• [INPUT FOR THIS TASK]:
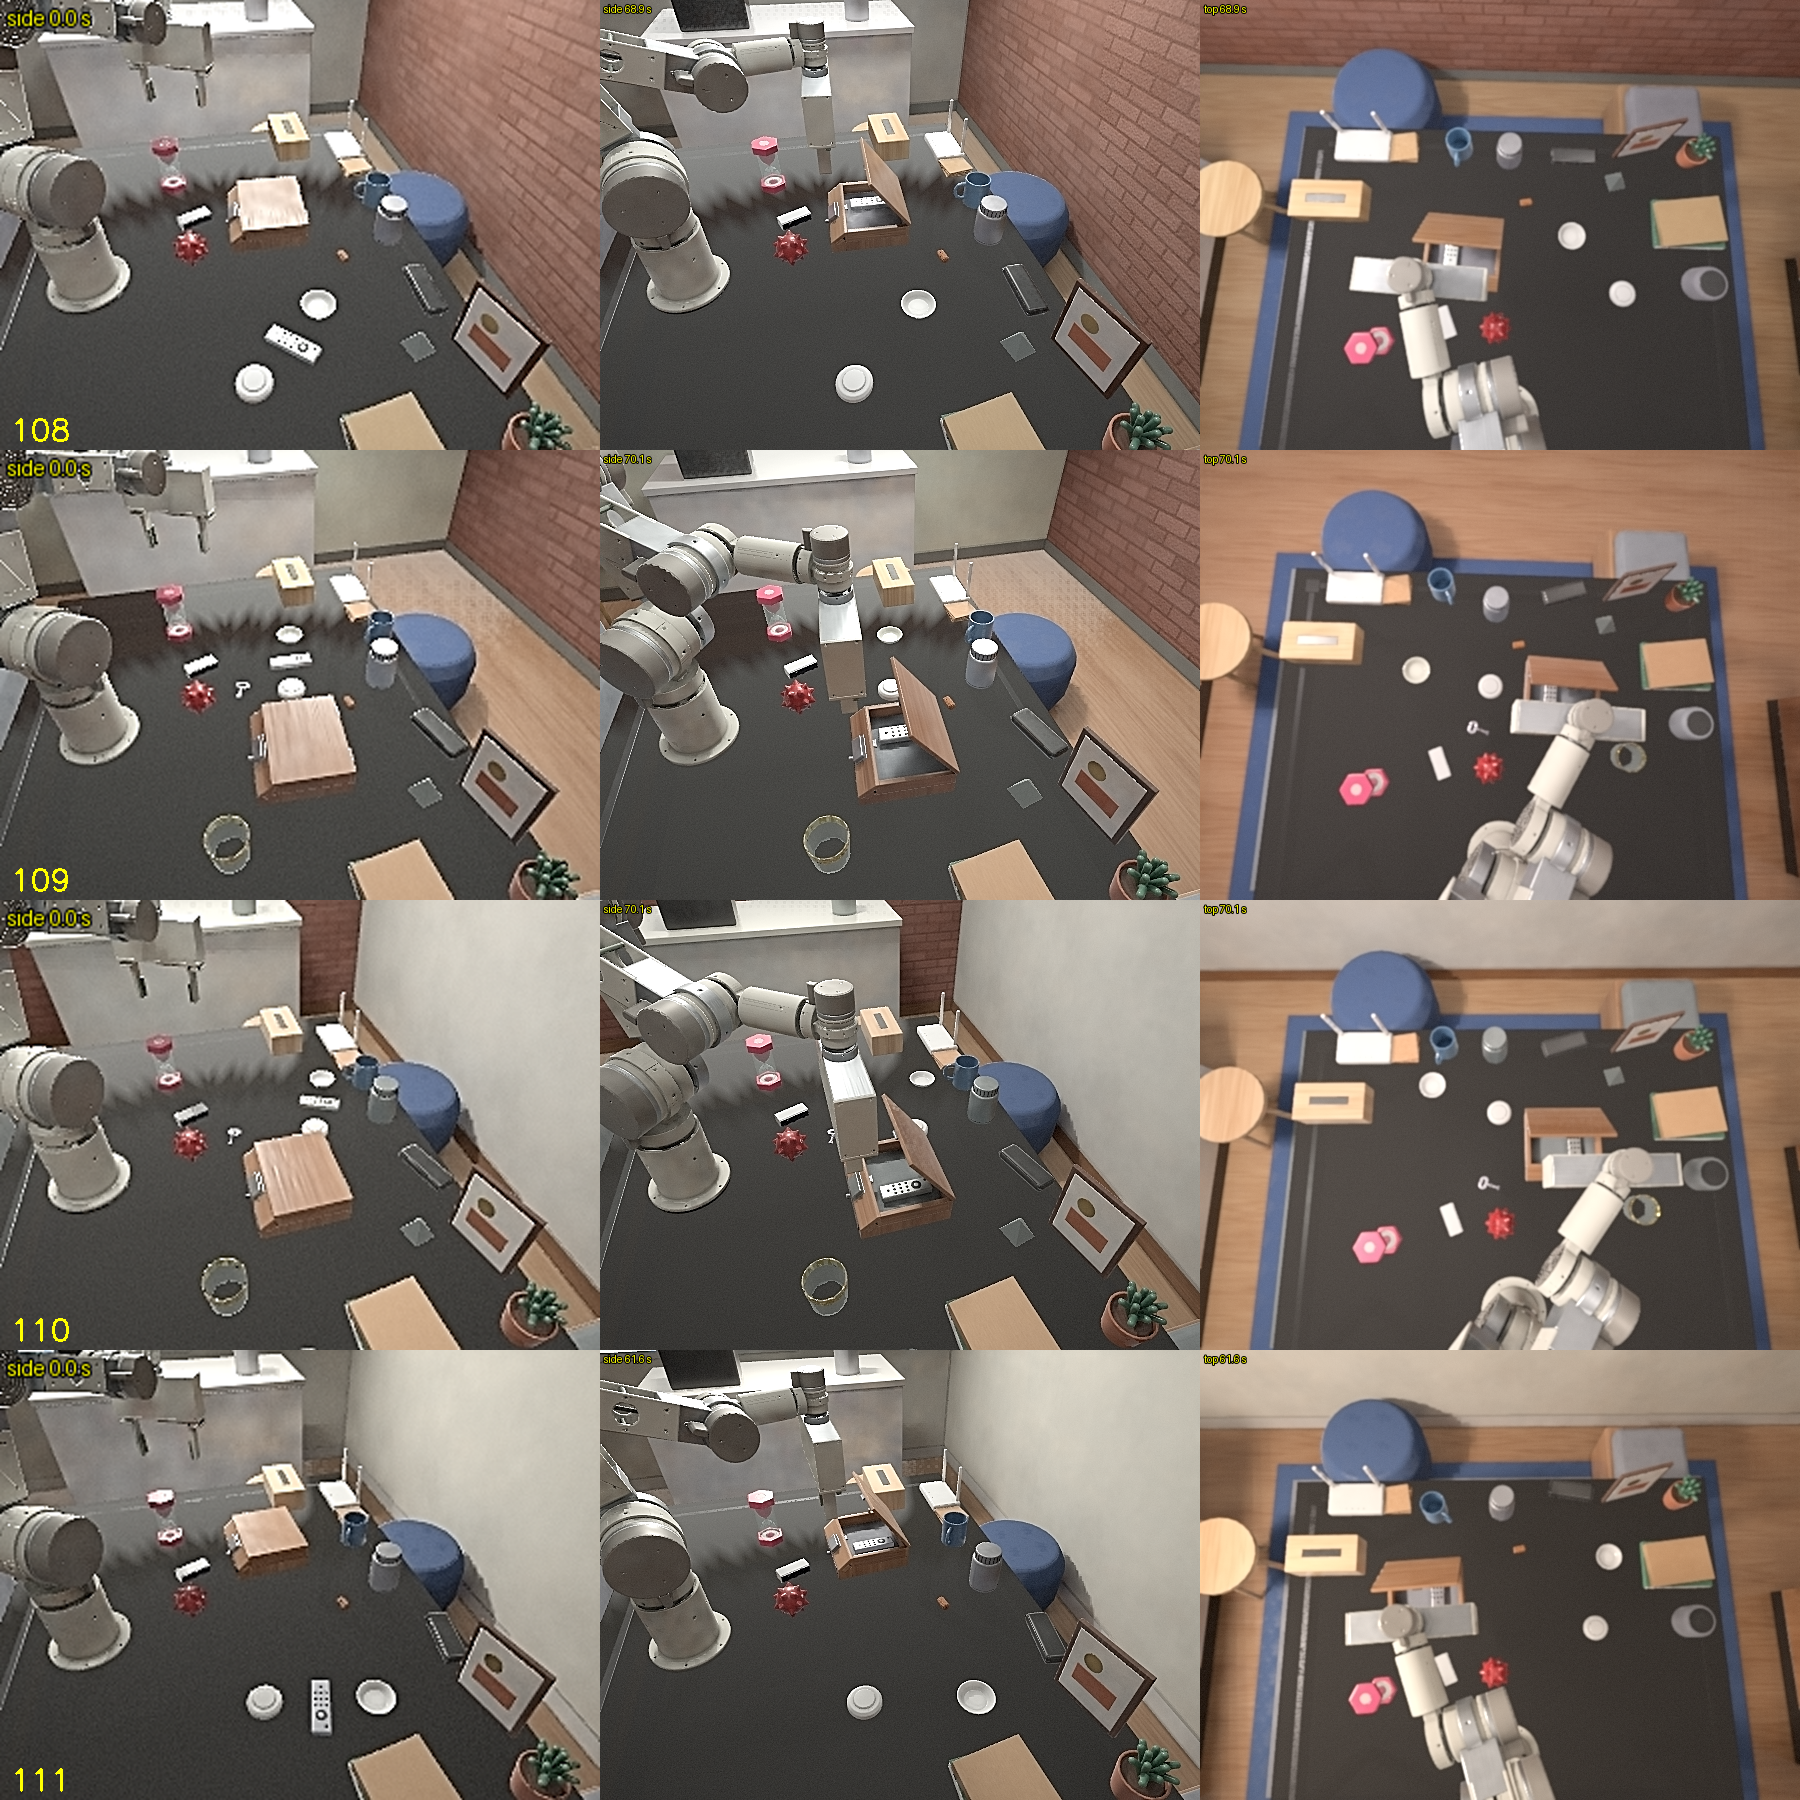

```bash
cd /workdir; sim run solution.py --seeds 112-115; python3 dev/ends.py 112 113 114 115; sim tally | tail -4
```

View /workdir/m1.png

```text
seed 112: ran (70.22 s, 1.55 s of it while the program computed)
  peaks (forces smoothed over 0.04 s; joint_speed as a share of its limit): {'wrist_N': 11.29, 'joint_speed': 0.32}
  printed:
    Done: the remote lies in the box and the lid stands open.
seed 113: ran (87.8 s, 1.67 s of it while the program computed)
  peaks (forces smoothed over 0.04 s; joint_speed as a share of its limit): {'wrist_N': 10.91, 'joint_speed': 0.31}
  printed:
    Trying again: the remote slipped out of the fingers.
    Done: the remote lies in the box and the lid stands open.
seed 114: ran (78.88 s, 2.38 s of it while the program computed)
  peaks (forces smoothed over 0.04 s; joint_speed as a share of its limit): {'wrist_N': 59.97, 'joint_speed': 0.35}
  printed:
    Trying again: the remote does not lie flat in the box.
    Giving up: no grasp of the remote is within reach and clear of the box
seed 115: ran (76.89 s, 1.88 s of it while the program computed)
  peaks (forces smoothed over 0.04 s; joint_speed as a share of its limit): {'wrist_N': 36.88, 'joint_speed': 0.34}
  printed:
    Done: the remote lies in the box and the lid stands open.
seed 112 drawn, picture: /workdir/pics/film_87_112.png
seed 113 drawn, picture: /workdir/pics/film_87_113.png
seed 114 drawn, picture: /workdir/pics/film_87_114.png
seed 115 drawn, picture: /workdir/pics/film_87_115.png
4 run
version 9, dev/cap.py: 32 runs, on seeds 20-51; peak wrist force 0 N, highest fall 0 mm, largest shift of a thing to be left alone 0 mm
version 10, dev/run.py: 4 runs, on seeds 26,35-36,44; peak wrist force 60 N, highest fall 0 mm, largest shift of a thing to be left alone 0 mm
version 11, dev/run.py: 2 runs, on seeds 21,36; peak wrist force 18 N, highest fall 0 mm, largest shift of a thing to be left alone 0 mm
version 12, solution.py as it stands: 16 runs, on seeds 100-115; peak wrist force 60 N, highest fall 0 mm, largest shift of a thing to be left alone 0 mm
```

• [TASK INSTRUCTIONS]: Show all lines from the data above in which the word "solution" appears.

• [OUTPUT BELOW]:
cd /workdir; sim run solution.py --seeds 112-115; python3 dev/ends.py 112 113 114 115; sim tally | tail -4
version 12, solution.py as it stands: 16 runs, on seeds 100-115; peak wrist force 60 N, highest fall 0 mm, largest shift of a thing to be left alone 0 mm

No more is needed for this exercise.